I tested four algorithms:
- Linear Regression: Baseline ML approach
- Random Forest Regressor: Ensemble method capturing non-linear patterns
- Support Vector Regressor (SVR): Kernel-based method
- XGBoost Regressor: Gradient boosting for complex interactions
Pros:
- Can capture non-linear relationships
- Easy to incorporate external features (weather, holidays, etc.)
- No stationarity assumptions
Cons:
- Less interpretable
- Requires careful feature engineering
- Risk of overfitting without proper validation
Results and Comparison
After training all models on 2016-2018 data, I evaluated their performance on the 2019 test period using Root Mean Squared Error (RMSE) as the metric.
Figure 3: Comparison of predicted vs actual passenger counts for 2019Key Insights
Through this experimentation, several important lessons emerged:
1. Simple Can Be Powerful
Classical decomposition, despite its simplicity, performed surprisingly well. When your data has clear, stable patterns, sophisticated methods don't always win.
2. Domain Knowledge Matters
Understanding your data through decomposition and stationarity tests isn't just academic—it directly informs which methods will work best.
3. ML Flexibility Comes with Trade-offs
Machine learning models offered flexibility but required more careful feature engineering and validation. They didn't automatically outperform simpler methods.

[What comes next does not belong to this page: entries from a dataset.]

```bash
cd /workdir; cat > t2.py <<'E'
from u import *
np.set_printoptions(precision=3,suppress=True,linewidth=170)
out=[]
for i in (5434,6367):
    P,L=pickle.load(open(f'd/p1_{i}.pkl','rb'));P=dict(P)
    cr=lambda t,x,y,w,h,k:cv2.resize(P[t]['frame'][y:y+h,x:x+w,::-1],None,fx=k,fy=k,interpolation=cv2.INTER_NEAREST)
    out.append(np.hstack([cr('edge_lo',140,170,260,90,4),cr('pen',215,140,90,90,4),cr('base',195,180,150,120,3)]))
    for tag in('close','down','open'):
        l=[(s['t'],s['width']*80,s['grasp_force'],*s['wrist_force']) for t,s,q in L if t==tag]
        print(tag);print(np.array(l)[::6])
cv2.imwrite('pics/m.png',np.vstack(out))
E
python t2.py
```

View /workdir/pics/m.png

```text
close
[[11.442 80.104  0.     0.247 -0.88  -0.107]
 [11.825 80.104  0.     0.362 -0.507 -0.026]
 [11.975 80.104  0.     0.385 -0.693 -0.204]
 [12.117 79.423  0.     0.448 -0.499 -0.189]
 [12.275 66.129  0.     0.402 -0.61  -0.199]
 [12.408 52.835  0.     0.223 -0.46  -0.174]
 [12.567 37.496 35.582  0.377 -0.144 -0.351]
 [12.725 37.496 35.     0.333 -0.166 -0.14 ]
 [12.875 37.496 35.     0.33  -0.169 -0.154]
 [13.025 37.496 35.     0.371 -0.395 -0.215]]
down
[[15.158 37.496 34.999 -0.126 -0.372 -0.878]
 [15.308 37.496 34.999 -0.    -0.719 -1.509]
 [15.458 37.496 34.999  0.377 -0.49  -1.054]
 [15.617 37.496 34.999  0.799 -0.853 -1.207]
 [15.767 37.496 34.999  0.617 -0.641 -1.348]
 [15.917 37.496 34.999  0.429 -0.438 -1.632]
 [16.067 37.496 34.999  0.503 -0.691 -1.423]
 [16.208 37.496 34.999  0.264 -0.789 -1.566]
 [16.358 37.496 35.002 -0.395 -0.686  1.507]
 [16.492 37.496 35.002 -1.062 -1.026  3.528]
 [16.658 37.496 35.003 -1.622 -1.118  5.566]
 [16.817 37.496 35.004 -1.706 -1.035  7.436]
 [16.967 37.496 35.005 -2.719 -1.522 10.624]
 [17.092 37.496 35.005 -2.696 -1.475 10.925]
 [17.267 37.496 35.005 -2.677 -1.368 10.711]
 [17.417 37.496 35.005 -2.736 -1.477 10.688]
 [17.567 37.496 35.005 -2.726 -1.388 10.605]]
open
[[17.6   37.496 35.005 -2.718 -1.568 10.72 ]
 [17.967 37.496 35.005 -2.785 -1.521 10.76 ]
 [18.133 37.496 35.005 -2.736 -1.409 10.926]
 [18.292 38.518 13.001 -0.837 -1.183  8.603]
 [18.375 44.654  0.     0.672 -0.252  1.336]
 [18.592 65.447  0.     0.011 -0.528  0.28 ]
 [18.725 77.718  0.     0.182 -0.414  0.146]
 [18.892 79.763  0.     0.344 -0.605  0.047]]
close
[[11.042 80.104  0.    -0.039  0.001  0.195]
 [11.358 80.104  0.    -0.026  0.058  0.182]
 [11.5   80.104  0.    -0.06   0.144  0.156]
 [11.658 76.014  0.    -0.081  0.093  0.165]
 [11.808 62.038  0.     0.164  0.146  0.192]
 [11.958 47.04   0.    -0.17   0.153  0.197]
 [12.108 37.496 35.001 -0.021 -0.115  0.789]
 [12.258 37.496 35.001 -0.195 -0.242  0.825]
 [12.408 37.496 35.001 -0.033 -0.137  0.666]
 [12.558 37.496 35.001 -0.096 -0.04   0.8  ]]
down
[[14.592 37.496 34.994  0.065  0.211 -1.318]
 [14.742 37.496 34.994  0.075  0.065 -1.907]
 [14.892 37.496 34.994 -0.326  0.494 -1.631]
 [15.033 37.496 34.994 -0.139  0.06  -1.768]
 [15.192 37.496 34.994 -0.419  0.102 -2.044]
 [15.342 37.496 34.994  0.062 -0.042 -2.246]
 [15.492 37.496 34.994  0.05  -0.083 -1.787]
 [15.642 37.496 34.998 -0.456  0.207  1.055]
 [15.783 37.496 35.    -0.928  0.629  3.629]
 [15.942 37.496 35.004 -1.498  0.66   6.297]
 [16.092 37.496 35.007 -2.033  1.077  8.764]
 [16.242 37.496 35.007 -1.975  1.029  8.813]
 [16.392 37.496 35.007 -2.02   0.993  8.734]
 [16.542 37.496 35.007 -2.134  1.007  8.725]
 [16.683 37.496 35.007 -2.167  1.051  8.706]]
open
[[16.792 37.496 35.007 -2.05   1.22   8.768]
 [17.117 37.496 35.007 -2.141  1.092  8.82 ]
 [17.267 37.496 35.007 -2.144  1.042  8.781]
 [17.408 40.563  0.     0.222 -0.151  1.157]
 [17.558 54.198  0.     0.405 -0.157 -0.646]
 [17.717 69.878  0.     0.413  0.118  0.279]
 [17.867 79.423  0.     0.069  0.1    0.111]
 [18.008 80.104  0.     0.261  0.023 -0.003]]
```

4. Evaluation is Everything
RMSE provided a clear, quantitative comparison, but visual inspection of predictions vs. actuals revealed insights that metrics alone couldn't capture.
Conclusion
Time series forecasting isn't about finding the "one best method"—it's about understanding your data and matching the right tool to the problem. Classical methods like ARIMA and decomposition remain powerful when data exhibits clear patterns, while machine learning opens doors to incorporating complex features and non-linear relationships.
This experimental approach taught me that hands-on comparison beats theoretical debates. By implementing multiple methods side-by-side, I gained intuition that no textbook could provide about how different techniques handle real-world temporal data.
Whether you're predicting passenger traffic, sales forecasts, or stock prices, the principles remain the same: understand your data, test multiple approaches, and let the results guide your decisions.